È esattamente per questo motivo che abbiamo deciso di distribuire gratuitamente le nostre principali risorse software in tutto il mondo: se non la facessimo, utenti e sviluppatori potrebbero preferire i prodotti offerti gratuitamente da altri (oppure semplicemente scegliere di usare soluzioni "apparentemente" gratuite). E se scegliessero i prodotti di altri fornitori per la loro azienda o le loro applicazioni, Sun assumerebbe il ruolo di rivenditore, una condizione che non rappresenta la nostra missione né il nostro modello aziendale. È un mercato libero, in tutti i sensi.

Il cliente al quale ho accennato nel mio post precedente

e che mi ha detto: "Sono cinque anni che non ho più contatti con Sun, ma improvvisamente la vostra azienda è diventata molto importante per i miei sviluppatori" ha espresso esattamente ciò che intendo… sempre più prodotti con il nostro marchio vengono utilizzati dai suoi sviluppatori, da VirtualBox a MySQL, da Glassfish a ZFS. Per alcuni utenti, e per quasi tutti gli sviluppatori, il budget non viene misurato in dollari, ma in tempo e attenzione.
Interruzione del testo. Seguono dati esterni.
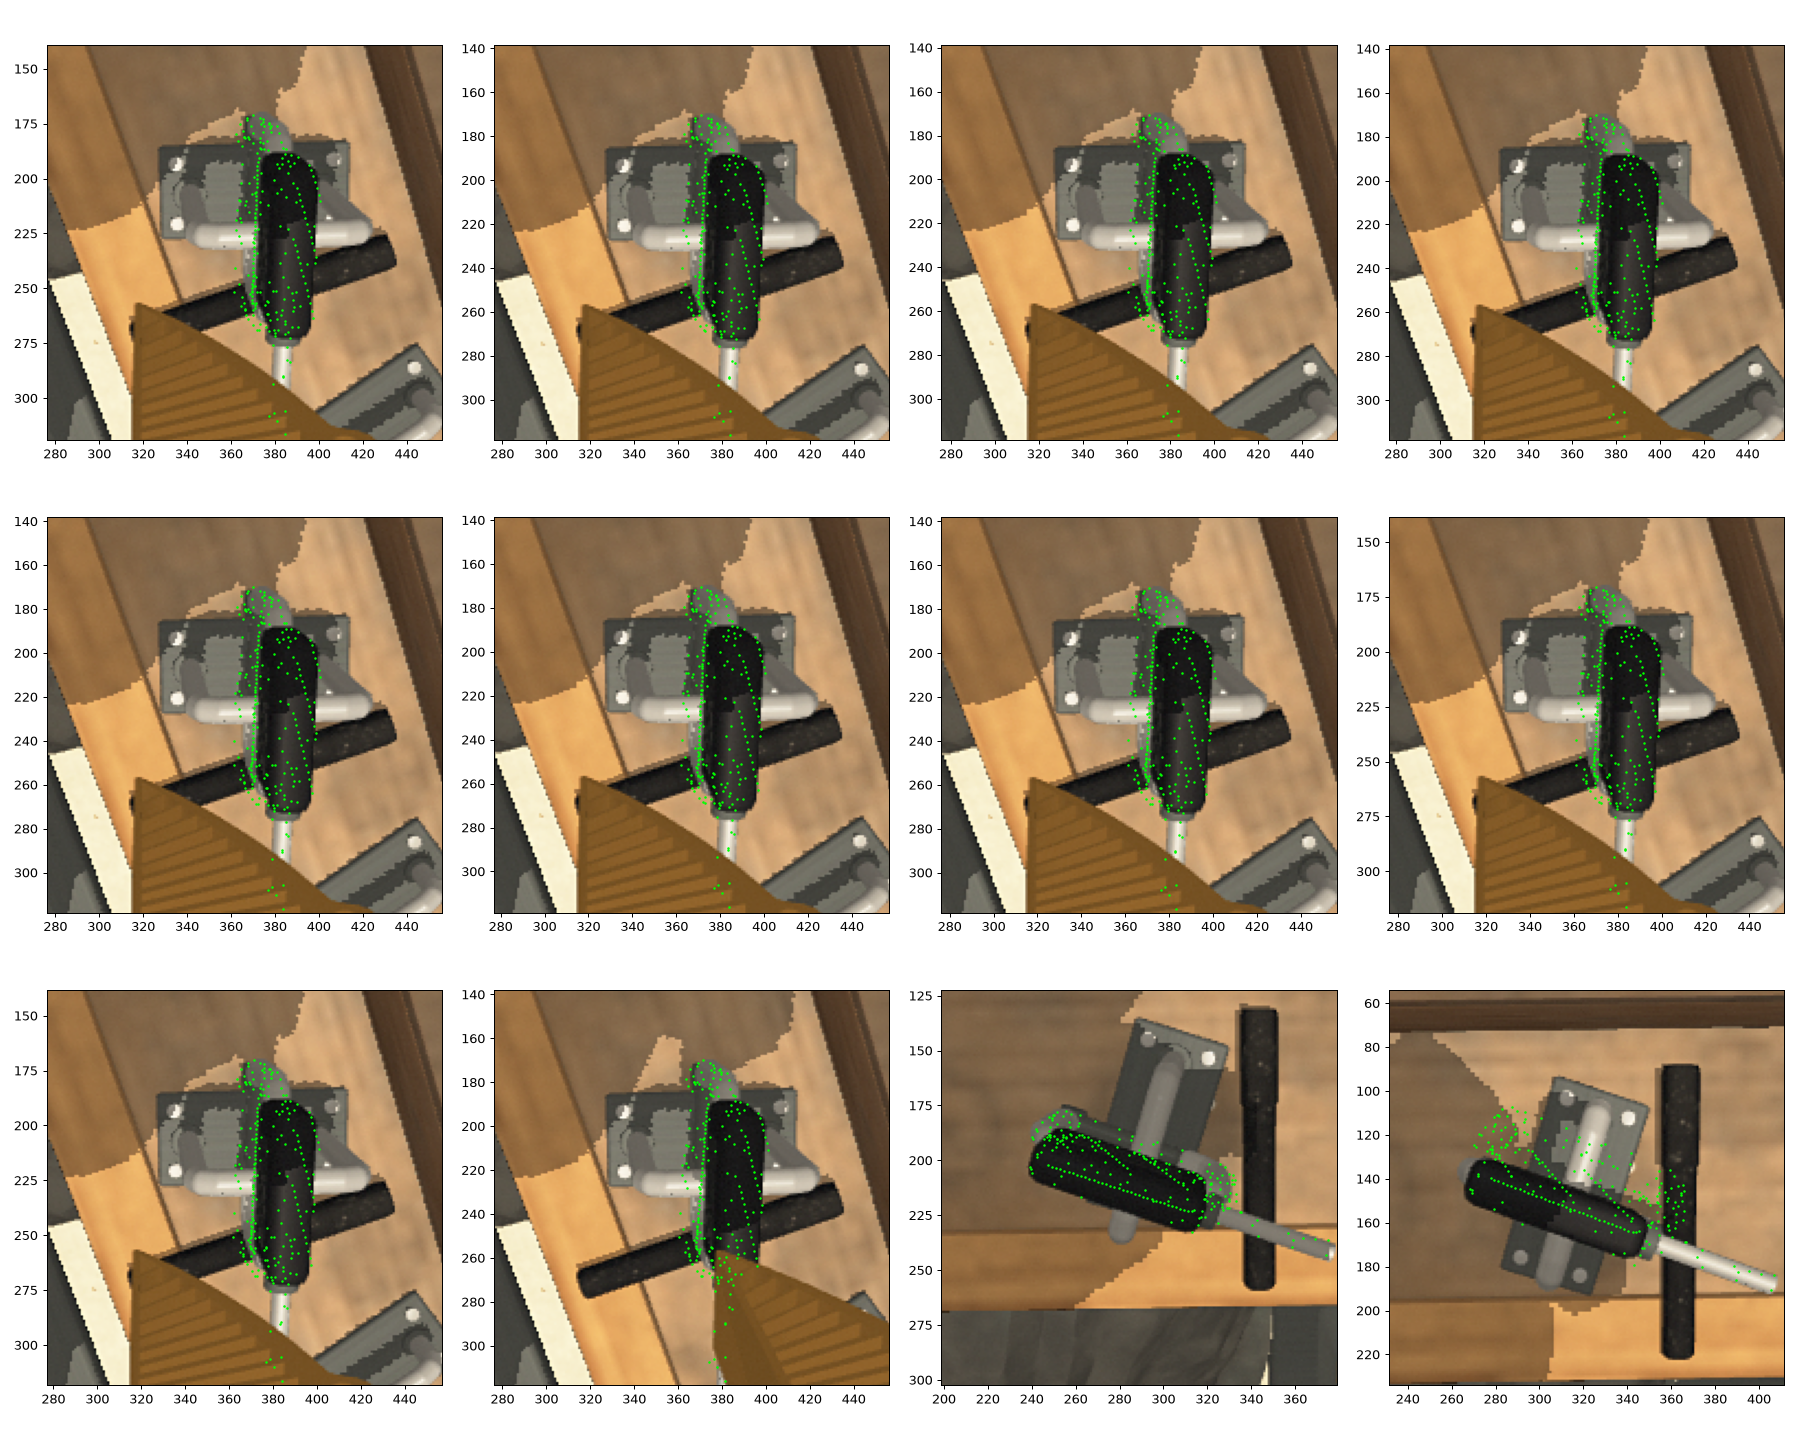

Se desiderate che gli utenti vi dedichino tempo e attenzione, dovete lavorare per guadagnarveli. Se ci riuscite, otterrete la loro preferenza. Noi di Sun cerchiamo di ottenere tale preferenza superando la concorrenza che offre principalmente alternative proprietarie.

I nostri prodotti ci fanno pubblicità
Solitamente, l'espressione "ottenere la preferenza" viene utilizzata in pubblicità in riferimento ai marchi . Le aziende utilizzano il loro brand e fanno pubblicità per accrescere la consapevolezza dei clienti e guidarne la scelta verso i propri prodotti. Ad esempio, Nike o Toyota devono spendere molto per acquistare spazi multimediali o pubblicitari (o tempi di trasmissione) nei quali possono presentare (gratuitamente per i consumatori) le immagini o i contenuti che ritengono migliori per rappresentare i propri marchi.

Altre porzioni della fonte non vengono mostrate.